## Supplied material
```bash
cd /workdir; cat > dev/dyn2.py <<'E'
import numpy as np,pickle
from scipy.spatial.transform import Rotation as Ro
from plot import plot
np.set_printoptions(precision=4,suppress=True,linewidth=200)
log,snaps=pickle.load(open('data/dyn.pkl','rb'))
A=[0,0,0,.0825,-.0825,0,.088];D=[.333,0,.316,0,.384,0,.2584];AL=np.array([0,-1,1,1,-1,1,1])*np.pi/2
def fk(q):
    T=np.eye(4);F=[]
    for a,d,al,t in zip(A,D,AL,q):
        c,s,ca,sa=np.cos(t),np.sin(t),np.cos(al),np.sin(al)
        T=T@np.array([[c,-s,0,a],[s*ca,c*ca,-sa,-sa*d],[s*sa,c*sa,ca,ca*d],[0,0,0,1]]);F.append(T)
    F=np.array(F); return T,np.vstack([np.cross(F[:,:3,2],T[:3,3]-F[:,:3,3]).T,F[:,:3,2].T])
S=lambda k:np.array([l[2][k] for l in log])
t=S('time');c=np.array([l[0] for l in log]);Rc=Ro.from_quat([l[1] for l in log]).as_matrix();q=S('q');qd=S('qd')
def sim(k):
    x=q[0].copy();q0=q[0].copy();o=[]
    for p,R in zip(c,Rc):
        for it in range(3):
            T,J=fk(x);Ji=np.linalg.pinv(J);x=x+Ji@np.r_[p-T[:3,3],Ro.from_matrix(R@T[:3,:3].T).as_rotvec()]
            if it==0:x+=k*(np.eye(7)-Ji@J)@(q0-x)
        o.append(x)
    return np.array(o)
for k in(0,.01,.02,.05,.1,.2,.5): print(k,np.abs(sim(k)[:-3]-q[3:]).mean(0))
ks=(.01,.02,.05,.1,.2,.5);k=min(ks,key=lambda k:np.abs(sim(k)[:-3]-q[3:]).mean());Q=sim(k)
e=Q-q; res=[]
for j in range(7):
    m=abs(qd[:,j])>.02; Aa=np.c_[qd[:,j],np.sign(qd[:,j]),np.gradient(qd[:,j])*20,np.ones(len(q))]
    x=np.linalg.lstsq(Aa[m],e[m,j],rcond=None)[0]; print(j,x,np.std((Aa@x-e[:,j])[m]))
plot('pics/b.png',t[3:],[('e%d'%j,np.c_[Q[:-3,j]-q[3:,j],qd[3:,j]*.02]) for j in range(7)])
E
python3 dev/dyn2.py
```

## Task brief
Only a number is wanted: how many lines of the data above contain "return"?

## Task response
2